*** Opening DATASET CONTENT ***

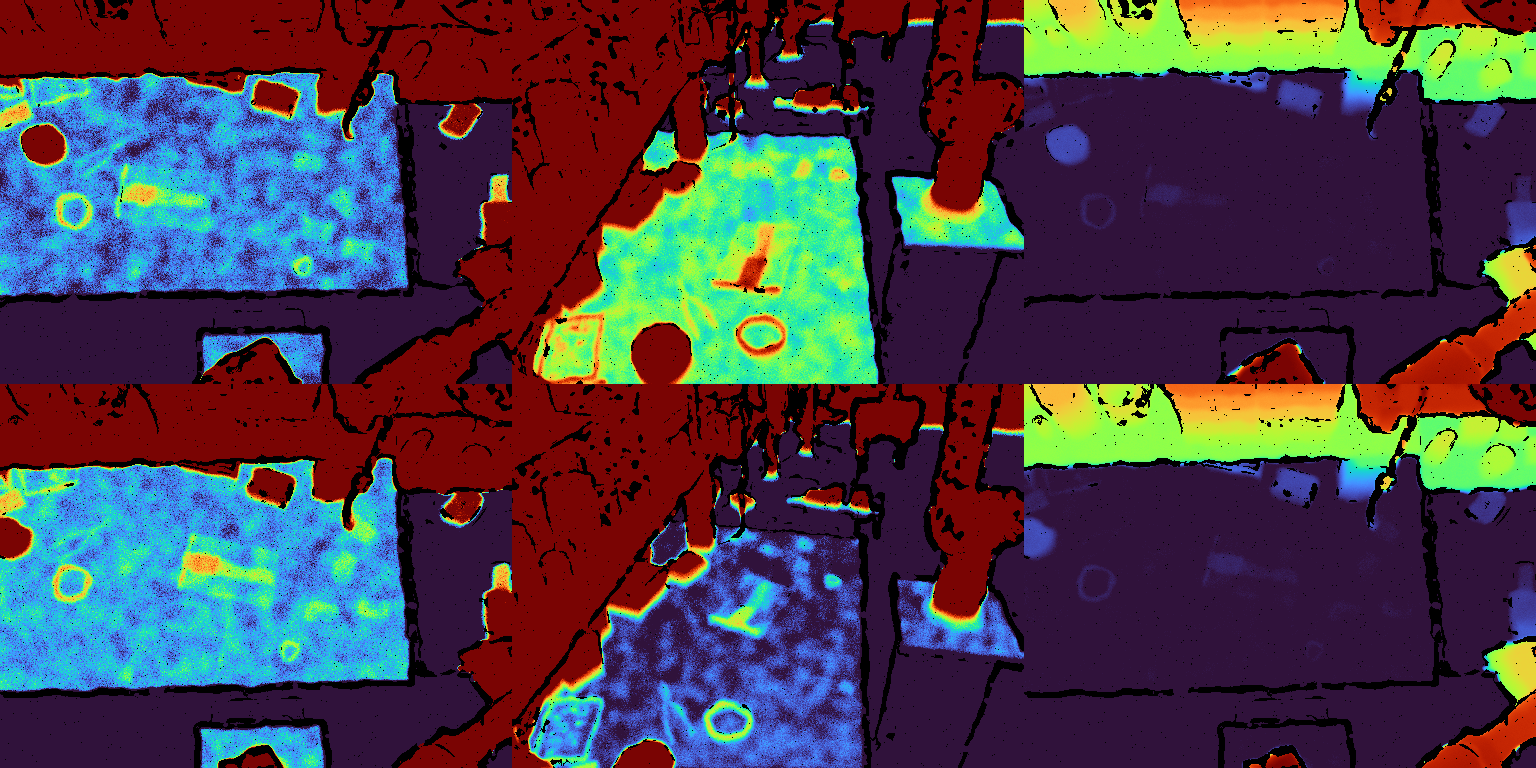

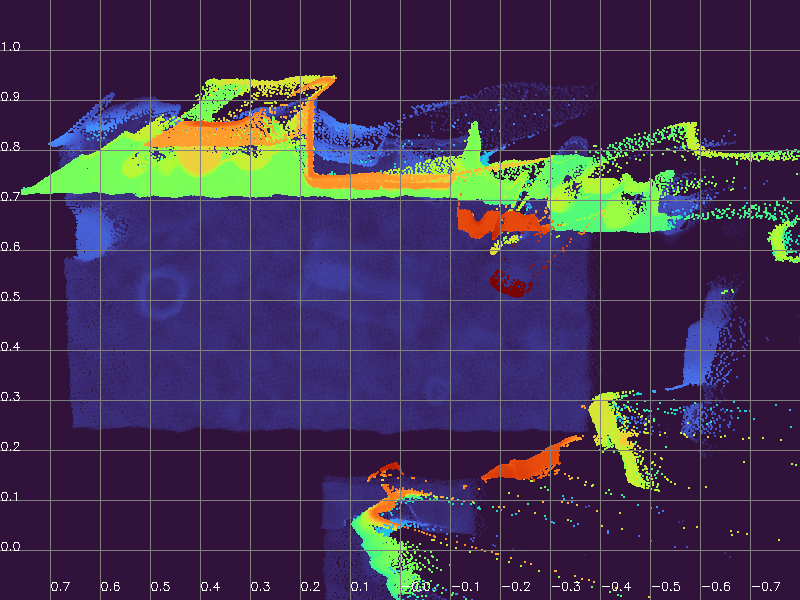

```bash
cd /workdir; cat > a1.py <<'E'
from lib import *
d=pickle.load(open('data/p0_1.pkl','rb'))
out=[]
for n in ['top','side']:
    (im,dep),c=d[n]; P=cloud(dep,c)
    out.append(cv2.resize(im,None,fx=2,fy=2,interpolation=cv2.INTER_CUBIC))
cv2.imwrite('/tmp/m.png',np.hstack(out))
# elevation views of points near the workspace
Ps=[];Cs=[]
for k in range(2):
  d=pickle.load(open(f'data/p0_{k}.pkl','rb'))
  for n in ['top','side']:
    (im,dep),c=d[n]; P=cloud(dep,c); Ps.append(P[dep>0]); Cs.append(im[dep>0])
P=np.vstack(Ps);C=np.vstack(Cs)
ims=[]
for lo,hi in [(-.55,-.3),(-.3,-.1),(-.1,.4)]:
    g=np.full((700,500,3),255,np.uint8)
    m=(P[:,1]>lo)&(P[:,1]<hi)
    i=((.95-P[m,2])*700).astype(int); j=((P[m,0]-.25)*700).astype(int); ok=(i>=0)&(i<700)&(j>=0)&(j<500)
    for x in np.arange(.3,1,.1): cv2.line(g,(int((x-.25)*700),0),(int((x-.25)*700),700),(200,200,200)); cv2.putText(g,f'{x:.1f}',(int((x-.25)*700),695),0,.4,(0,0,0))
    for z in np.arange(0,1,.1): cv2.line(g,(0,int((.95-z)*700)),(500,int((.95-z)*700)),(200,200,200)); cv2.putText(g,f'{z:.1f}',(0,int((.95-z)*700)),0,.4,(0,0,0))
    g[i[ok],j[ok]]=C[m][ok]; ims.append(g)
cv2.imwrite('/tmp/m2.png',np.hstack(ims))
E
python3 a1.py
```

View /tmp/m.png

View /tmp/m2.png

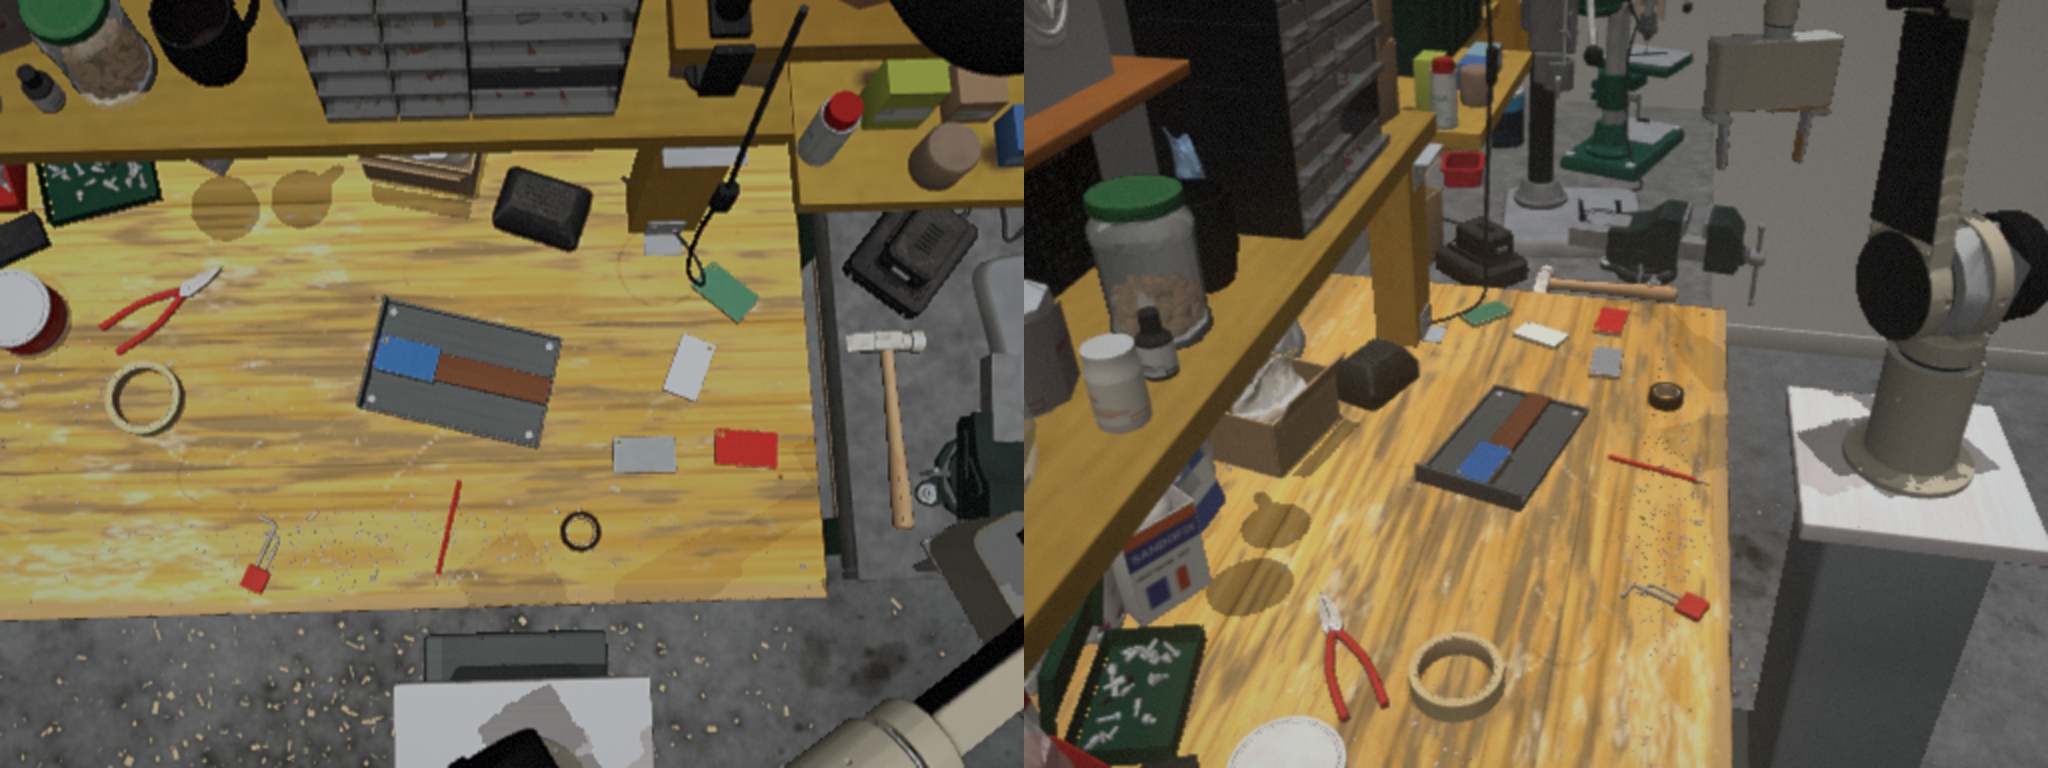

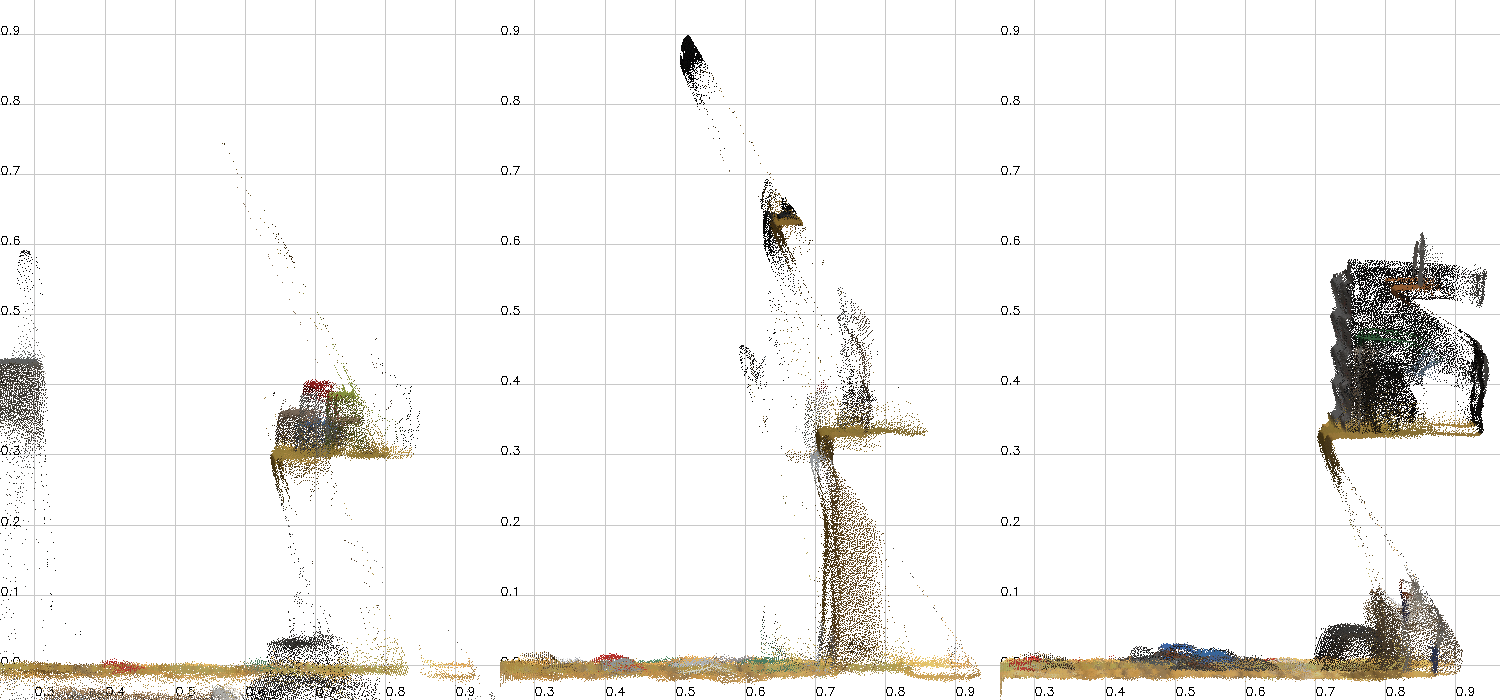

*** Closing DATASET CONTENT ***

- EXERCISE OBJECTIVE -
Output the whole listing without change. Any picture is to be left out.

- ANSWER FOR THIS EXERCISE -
```bash
cd /workdir; cat > a1.py <<'E'
from lib import *
d=pickle.load(open('data/p0_1.pkl','rb'))
out=[]
for n in ['top','side']:
    (im,dep),c=d[n]; P=cloud(dep,c)
    out.append(cv2.resize(im,None,fx=2,fy=2,interpolation=cv2.INTER_CUBIC))
cv2.imwrite('/tmp/m.png',np.hstack(out))
# elevation views of points near the workspace
Ps=[];Cs=[]
for k in range(2):
  d=pickle.load(open(f'data/p0_{k}.pkl','rb'))
  for n in ['top','side']:
    (im,dep),c=d[n]; P=cloud(dep,c); Ps.append(P[dep>0]); Cs.append(im[dep>0])
P=np.vstack(Ps);C=np.vstack(Cs)
ims=[]
for lo,hi in [(-.55,-.3),(-.3,-.1),(-.1,.4)]:
    g=np.full((700,500,3),255,np.uint8)
    m=(P[:,1]>lo)&(P[:,1]<hi)
    i=((.95-P[m,2])*700).astype(int); j=((P[m,0]-.25)*700).astype(int); ok=(i>=0)&(i<700)&(j>=0)&(j<500)
    for x in np.arange(.3,1,.1): cv2.line(g,(int((x-.25)*700),0),(int((x-.25)*700),700),(200,200,200)); cv2.putText(g,f'{x:.1f}',(int((x-.25)*700),695),0,.4,(0,0,0))
    for z in np.arange(0,1,.1): cv2.line(g,(0,int((.95-z)*700)),(500,int((.95-z)*700)),(200,200,200)); cv2.putText(g,f'{z:.1f}',(0,int((.95-z)*700)),0,.4,(0,0,0))
    g[i[ok],j[ok]]=C[m][ok]; ims.append(g)
cv2.imwrite('/tmp/m2.png',np.hstack(ims))
E
python3 a1.py
```

View /tmp/m.png

View /tmp/m2.png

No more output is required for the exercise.